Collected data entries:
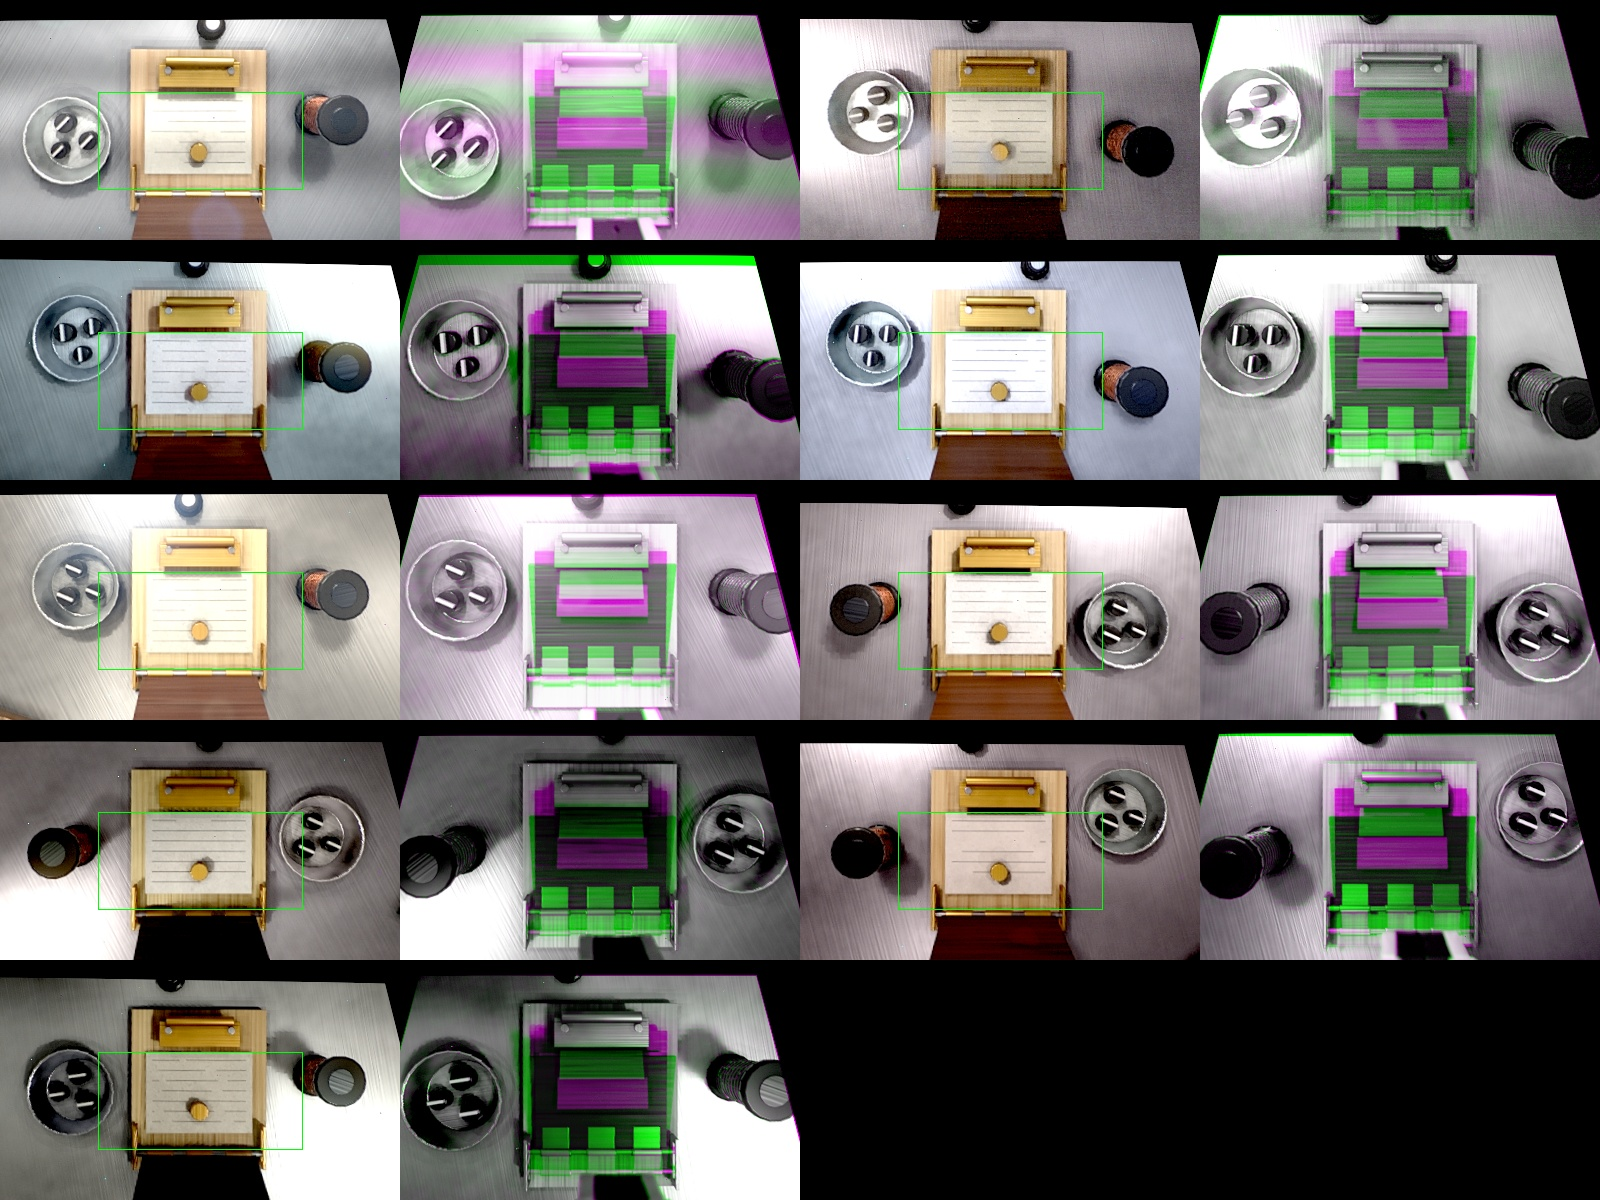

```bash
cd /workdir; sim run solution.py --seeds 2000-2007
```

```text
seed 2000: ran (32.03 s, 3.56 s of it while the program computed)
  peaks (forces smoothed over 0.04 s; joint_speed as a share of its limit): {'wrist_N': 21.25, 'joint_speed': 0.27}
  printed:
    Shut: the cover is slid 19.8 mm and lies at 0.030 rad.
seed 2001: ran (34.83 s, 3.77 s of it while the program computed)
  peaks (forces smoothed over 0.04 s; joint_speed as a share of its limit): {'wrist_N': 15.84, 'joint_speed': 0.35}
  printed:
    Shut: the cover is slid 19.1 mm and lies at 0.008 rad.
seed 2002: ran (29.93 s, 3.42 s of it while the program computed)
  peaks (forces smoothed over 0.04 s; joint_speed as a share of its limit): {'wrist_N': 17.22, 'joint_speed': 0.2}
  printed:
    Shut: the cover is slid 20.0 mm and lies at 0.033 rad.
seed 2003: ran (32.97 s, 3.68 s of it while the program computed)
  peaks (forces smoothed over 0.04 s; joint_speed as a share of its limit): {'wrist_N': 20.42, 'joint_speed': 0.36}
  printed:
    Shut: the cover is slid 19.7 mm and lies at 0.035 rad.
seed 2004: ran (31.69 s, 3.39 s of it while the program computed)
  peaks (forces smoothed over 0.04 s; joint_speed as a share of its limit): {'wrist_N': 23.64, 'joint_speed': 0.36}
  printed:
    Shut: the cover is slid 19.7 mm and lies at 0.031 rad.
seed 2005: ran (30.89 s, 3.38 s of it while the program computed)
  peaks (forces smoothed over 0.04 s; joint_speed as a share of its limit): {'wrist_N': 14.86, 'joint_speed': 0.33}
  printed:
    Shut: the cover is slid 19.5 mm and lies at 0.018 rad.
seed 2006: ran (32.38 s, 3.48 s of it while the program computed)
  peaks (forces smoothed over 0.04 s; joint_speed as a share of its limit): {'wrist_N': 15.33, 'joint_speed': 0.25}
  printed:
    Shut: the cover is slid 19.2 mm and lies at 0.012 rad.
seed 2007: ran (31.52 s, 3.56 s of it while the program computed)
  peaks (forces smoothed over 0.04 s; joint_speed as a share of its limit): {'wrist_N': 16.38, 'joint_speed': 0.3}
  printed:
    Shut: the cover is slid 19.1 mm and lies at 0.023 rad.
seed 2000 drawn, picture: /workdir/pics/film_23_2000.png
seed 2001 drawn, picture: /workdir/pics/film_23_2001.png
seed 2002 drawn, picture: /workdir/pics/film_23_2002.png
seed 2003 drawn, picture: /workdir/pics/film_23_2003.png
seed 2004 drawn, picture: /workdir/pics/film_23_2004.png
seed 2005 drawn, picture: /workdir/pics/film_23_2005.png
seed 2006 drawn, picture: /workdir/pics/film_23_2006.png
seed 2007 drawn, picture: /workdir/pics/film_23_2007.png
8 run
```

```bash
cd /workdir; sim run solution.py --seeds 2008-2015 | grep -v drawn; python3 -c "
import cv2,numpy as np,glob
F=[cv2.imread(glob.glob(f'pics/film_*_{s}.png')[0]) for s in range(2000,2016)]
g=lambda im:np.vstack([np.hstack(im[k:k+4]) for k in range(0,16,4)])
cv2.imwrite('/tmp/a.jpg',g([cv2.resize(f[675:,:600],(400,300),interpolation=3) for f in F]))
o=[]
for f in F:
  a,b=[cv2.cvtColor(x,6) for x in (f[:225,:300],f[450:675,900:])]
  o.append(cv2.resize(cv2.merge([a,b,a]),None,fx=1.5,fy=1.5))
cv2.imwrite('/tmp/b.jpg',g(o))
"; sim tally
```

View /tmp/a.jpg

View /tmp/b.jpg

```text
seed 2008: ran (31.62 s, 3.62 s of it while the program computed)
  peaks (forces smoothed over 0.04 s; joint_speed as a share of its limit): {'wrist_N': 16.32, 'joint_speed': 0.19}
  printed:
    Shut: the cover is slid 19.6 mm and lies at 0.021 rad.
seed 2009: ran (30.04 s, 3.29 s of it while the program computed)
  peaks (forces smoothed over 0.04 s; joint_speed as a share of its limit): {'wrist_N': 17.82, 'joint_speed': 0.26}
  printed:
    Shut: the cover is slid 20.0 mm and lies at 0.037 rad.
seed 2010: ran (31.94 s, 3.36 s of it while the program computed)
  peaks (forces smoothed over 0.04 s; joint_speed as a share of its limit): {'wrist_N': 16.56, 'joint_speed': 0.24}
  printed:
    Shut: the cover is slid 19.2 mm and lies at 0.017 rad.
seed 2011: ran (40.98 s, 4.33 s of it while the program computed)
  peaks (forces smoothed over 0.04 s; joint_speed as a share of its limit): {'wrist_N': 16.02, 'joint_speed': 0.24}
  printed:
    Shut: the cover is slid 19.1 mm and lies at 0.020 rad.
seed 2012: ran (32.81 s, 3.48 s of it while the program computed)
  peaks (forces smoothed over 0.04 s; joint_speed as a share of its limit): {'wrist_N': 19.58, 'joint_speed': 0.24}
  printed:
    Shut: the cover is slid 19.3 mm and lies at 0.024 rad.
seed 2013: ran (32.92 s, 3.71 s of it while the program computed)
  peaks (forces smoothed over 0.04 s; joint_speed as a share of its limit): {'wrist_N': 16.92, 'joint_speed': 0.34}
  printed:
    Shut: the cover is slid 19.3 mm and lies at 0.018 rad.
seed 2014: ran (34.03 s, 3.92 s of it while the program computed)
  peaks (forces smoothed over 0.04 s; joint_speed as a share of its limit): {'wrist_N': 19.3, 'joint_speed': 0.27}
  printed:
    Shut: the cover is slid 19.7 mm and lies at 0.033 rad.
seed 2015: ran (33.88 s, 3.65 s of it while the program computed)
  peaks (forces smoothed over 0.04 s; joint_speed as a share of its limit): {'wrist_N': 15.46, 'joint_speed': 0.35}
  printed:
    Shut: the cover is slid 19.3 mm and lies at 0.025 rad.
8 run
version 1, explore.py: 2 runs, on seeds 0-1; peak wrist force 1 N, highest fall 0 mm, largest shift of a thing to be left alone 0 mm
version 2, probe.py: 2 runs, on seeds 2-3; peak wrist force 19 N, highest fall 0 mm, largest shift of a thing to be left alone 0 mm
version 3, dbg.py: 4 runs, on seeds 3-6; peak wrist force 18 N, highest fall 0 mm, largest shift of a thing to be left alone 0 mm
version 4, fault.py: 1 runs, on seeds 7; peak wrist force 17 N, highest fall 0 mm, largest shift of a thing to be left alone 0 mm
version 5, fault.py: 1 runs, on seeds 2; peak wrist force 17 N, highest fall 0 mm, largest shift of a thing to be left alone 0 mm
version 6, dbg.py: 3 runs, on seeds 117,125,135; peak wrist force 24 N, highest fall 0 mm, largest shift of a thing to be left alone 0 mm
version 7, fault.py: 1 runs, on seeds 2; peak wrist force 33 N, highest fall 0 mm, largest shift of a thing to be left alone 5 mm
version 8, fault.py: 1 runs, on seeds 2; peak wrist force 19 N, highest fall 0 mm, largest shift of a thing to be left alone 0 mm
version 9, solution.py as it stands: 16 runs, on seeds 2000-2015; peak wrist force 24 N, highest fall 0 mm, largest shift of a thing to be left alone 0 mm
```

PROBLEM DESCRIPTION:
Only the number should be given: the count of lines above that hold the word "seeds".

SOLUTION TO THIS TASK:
11